In this context, the figure of the curator appears as being responsible to articulate exhibition value not only in itself – that is, producing the seduction and appeal of appropriate display – but also as a critical device which helps reorganizing and restructuring the meanings and general perception of architecture and its practice. Thus, curating architecture also directs us to an appropriation of exhibition value that, ultimately, favors the reappearance of architecture in the public sphere.
As Arjun Appadurai would put it, choices and appropriations in the cultural arena are co-dependent on the way cultural productions display and represent themselves. If architecture wants to be a part of these choices, it too will have to use its own exhibition value to represent itself as something ready to be shared by a wider audience.
Within this context, for me, curating architecture has been about understanding and criticizing architecture culture while, simultaneously, maximizing its own audience outside the field of architecture.
In this sense, making an exhibition is a learning process, a critical research whose results are, as if by coincidence, immediately exposed before the eyes of the public. On the contrary, imagining an exhibition as only a promotion of a certain cultural practice, a certain author or a certain tendency becomes an insult of sorts to a culturally demanding public.

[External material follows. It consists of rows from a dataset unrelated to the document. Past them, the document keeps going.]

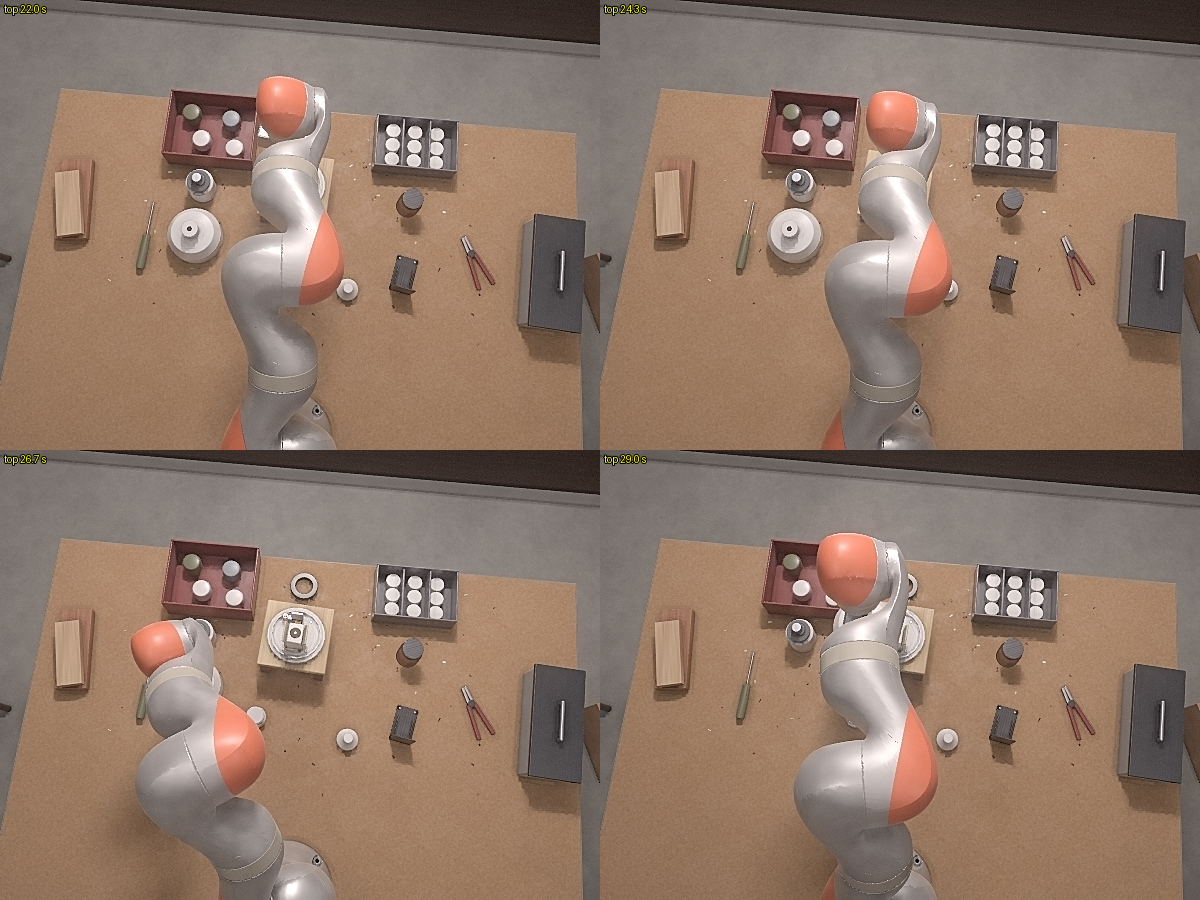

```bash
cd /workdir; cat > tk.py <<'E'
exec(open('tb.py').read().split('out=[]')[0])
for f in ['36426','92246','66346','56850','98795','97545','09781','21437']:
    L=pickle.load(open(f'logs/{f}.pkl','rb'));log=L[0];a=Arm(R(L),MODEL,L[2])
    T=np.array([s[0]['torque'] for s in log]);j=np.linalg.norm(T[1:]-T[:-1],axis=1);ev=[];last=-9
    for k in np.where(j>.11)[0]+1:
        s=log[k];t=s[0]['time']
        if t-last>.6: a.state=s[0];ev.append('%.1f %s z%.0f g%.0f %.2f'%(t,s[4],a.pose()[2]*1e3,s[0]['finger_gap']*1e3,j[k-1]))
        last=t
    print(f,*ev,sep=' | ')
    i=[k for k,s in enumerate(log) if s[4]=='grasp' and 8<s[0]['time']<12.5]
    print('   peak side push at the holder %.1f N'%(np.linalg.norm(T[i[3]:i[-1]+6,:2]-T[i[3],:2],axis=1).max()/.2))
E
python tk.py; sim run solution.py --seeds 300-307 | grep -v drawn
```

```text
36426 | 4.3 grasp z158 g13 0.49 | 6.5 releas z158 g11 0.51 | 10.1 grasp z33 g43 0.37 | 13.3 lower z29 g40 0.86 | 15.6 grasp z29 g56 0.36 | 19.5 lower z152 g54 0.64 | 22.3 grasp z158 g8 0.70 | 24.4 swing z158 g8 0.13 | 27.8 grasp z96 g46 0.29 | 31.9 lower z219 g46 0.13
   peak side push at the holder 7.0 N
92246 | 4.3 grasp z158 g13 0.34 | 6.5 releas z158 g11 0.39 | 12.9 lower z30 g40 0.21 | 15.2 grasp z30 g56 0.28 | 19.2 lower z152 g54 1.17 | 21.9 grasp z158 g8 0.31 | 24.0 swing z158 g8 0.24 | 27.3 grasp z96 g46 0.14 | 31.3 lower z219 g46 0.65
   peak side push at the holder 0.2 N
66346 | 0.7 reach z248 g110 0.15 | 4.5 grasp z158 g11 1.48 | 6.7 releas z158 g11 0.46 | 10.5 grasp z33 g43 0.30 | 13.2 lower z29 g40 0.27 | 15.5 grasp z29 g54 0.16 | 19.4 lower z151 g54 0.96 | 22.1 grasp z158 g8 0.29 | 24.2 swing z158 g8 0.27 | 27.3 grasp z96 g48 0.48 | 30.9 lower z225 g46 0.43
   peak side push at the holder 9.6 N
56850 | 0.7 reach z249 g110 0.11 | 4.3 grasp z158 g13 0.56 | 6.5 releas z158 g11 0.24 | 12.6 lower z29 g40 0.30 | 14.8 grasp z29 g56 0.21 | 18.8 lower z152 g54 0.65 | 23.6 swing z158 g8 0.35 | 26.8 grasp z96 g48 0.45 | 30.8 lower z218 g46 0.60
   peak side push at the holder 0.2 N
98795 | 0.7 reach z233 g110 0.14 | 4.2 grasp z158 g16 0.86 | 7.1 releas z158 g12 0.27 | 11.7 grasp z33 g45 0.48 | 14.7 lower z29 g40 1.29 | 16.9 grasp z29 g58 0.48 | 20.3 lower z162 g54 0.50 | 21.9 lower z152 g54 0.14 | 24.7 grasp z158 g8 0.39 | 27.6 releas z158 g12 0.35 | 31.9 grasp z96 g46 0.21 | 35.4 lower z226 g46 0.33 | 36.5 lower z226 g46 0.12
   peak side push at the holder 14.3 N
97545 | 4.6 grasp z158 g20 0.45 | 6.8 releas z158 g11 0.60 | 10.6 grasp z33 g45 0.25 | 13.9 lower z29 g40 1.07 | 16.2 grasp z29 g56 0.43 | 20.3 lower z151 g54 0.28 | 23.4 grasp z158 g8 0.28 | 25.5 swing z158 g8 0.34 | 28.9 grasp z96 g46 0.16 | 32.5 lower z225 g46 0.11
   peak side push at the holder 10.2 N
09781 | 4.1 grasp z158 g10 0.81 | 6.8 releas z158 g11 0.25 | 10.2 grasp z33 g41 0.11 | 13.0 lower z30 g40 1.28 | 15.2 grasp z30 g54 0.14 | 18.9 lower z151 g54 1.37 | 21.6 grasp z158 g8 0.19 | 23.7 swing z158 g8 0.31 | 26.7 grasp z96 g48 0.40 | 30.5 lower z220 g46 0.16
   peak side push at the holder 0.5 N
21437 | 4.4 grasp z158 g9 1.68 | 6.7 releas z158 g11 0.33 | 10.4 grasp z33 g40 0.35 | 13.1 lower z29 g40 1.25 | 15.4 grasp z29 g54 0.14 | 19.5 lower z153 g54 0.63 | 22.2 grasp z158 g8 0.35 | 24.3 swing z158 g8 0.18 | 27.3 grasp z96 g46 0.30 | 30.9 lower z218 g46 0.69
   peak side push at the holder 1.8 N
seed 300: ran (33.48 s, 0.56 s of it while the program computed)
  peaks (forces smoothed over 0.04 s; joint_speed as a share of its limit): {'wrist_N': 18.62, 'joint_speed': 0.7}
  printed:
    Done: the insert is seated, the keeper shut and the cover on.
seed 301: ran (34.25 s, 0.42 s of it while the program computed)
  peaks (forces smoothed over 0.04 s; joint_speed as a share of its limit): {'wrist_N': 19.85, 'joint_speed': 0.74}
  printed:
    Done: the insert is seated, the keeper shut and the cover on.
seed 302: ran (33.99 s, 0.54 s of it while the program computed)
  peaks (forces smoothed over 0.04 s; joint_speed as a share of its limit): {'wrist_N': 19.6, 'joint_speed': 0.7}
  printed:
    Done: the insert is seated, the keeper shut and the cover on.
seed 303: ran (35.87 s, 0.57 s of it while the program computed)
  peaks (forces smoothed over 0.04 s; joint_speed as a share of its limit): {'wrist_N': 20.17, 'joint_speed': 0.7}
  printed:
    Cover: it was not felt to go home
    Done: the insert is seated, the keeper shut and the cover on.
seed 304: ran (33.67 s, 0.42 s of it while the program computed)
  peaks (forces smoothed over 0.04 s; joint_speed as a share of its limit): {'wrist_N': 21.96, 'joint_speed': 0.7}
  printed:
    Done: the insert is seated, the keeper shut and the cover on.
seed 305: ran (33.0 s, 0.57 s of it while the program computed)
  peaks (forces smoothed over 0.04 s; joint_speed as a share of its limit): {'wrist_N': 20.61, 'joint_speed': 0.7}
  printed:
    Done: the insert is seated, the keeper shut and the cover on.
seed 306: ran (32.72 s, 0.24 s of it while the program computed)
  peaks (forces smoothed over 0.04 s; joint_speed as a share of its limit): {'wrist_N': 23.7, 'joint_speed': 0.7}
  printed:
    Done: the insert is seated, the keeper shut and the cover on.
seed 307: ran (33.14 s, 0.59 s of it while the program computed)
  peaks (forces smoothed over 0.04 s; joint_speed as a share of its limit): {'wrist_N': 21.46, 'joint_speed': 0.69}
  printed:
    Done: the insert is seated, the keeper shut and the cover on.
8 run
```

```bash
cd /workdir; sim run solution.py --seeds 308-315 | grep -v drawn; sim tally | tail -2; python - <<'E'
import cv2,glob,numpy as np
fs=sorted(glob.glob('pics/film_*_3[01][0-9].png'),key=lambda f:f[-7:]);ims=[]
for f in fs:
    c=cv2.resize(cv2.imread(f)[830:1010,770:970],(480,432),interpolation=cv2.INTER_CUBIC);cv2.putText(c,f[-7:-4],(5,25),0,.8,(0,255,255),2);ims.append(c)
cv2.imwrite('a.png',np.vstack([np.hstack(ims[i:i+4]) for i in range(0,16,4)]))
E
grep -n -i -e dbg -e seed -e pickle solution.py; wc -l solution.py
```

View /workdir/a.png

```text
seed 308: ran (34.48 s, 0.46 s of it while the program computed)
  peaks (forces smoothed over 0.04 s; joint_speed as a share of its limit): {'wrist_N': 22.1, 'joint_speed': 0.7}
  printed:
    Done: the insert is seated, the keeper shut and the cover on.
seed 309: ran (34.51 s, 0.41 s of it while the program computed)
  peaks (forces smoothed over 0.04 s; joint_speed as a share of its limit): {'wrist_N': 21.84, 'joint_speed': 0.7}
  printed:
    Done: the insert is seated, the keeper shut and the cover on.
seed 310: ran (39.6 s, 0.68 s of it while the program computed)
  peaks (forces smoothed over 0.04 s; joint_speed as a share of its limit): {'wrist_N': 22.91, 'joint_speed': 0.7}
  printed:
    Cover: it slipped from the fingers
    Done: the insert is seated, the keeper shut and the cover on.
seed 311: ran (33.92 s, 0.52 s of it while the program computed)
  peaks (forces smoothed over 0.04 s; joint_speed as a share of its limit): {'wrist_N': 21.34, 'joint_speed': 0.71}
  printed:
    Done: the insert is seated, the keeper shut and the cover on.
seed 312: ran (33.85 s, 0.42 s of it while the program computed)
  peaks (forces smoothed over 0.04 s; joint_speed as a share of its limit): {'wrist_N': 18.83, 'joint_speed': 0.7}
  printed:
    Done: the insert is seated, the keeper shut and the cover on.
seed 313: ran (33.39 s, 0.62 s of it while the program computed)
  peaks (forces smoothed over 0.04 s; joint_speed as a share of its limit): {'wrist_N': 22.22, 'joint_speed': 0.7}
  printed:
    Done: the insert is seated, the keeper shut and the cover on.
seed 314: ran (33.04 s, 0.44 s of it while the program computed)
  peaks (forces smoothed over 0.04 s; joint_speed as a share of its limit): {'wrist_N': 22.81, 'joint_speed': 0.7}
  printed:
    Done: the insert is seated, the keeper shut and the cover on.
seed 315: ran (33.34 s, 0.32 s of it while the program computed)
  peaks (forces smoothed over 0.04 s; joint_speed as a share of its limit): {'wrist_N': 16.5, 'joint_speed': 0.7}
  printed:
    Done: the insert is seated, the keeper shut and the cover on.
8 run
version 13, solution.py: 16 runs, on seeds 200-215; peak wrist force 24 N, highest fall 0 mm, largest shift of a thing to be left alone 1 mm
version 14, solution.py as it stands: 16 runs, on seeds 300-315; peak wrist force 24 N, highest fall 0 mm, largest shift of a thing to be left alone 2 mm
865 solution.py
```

Curating architecture, thus, essentially becomes a critical mediation, and, as such – and even when addressed to an unknowing audience – its activity must reveal the tensions that lie beneath the surface of architecture practice.
That is, while architecture exhibitions may hit at the power of today’s visual culture, they should also play with the sort of multilayered discourse which was, at some point, proposed by Umberto Eco as the so-called open work. The visual may hide content under a glossy seduction, but it may as well carry deeper layers of meaning to the most attentive or knowledgeable members of an audience. The critical efficiency of curating architecture thus depends on its ability to use Benjamin’s notion of exhibition value on behalf of making criticism not only intellectually challenging, but also irresistibly seductive.